By susan peplow From: Phx J-Tree Jun 16, 2008 rating: 5.11+
I'm curious if there is anybody that actually has done this route. And I mean done in the sense of lead it ground up without falling.
It's a beautiful route going up clean rock on an orange stain. I took a gander at it and seriously considered leading it as the guide indicated it at 11a/b. But in a moment of weakness or clarity I realized I was not feeling as froggy or strong as I'd like and opted to set up a TR from the neighboring .10 (The anchors just a few feet away from each other and easily accomplished.)
I tie in my TR and boulder up to the first bolt. I bit technical as I thought about leading it and falling into the rocks below. I get to the side pulls, I get my feet up, I shoot for a small notch in the stone which I get then..... what's next? SHUT DOWN!!! TAKE!! HANG!!!
After several attempts and my fingers protesting I decide to not try any further. Even if I made it through it would be in horrible style. I lower. Two other fairly competent .11 climbers attempted out little TR session and failed just as miserably.
We took our beating and asked out buddy up top to break it down and pull the draws.
So, I ask again. Who has actually done this route and what's the grade? Best I can tell, we were shut down BEFORE the actual crux. Granted my grade is based on the first 12 feet and my ego says .12 but for sure it's at least hard .11++++
Susan, I think Rhicard drilled this little tester several years ago. Your right it feels more like hard 5.11 than 11c. I got on this thing several months ago as was begging for mercy on the first few clips. I did this route years ago and remember feeling that 5.11 was about right. I wonder if a few holds have snapped off in the first 20 feet.
By susan peplow From: Phx J-Tree Jun 20, 2008 rating: 5.11+
Jim, get up there and give it a pull. Scott also said he remembered it being "solid 11".

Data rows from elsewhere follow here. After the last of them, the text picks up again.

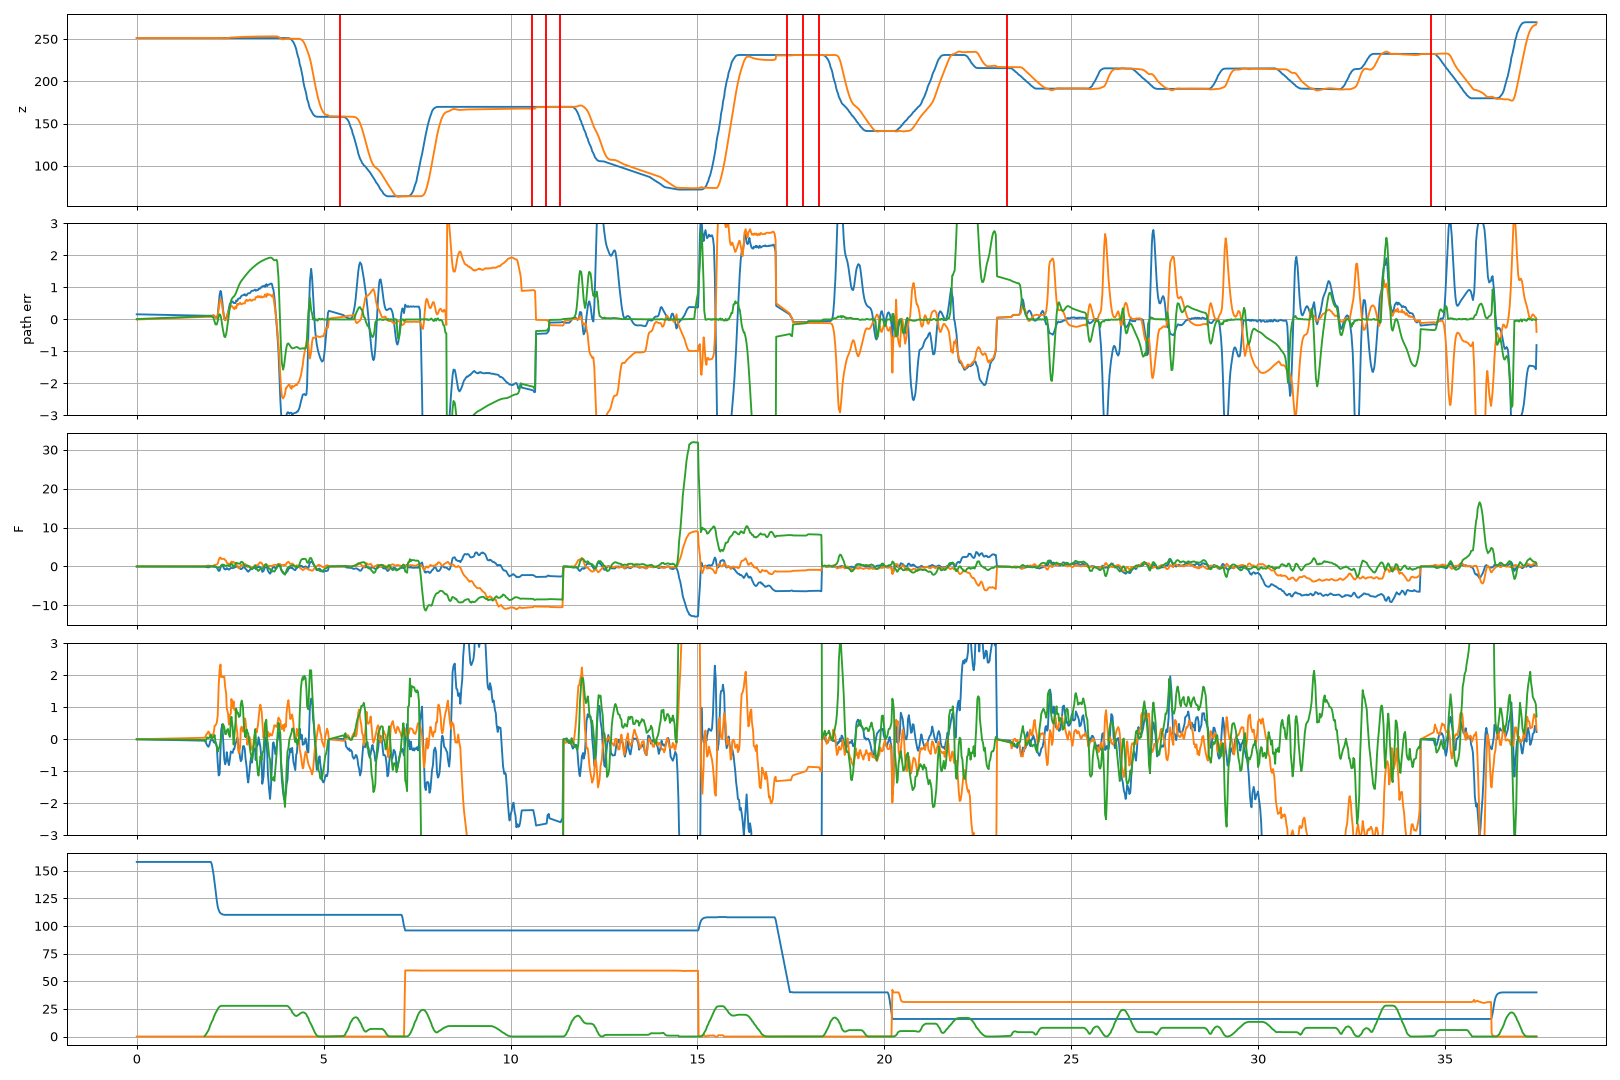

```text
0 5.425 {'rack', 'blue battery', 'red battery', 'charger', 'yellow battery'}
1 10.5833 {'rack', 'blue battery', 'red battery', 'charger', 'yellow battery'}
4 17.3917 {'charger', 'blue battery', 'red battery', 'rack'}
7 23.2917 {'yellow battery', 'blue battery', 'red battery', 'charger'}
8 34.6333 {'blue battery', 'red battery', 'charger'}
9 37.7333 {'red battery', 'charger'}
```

Next time in the area give it a pull...an honest ascent. This route pretty much shut down. If I continued to work it, I would likely would have lost all ability to type for months. And what would MP do then?
Also, I'm curious to see if you head slightly left between the 1st & 2nd bolt or if you use that little notch (which is now chalked to shit) going left, might be slightly easier.
Susan, 1st, this isn't the route Eric bolted that's farther right. I have some memory, or maybe not... I can't remember, of going left at some point down low through the difficult bit. I also remember a very hard scary clip with "ankle buster" written all over it. It's was also very sharp and painful for the 1st 20 feet or so. I'm off to Colorado for 6 weeks in a few days but I'll get on this thing again in the fall. I'm curious now.
By susan peplow From: Phx J-Tree Jun 25, 2008 rating: 5.11+
The route was put up by Scott. I asked him the same series of questions. He claimed solid .11 I claim BS.
Thing is sharp and hard. Maybe I'll join you in the fall so you can show me how it's done.
Those starts are tough, I've been shut down on "Munchkinland" at least 5 times, having onsighted a fair number of other 10d sport routes in the meantime.
I don't know about this route, but on "Munchkinland" being 6'2 like Scott probably helps.
Did this today "ground up without falling". I was the second person on it and flashed it. Thought it was solid 11 could even be hard eleven. Stayed left at the first bolt then moved right on to the big ledge. It is hard from the start until you get on to the ledge.
For me the moves weren't too hard, but figuring out a sequence that worked was a little tricky. My first try I hung at the second and third bolts for a while trying to put together a sequence. Getting up on the bulge and then committing to the gaston move was especially tricky. Knowing the moves, I did it second go pretty easily, but I am fairly tall myself at about 6'2". Like most everything at Munchkinland, I thought this was a fun route.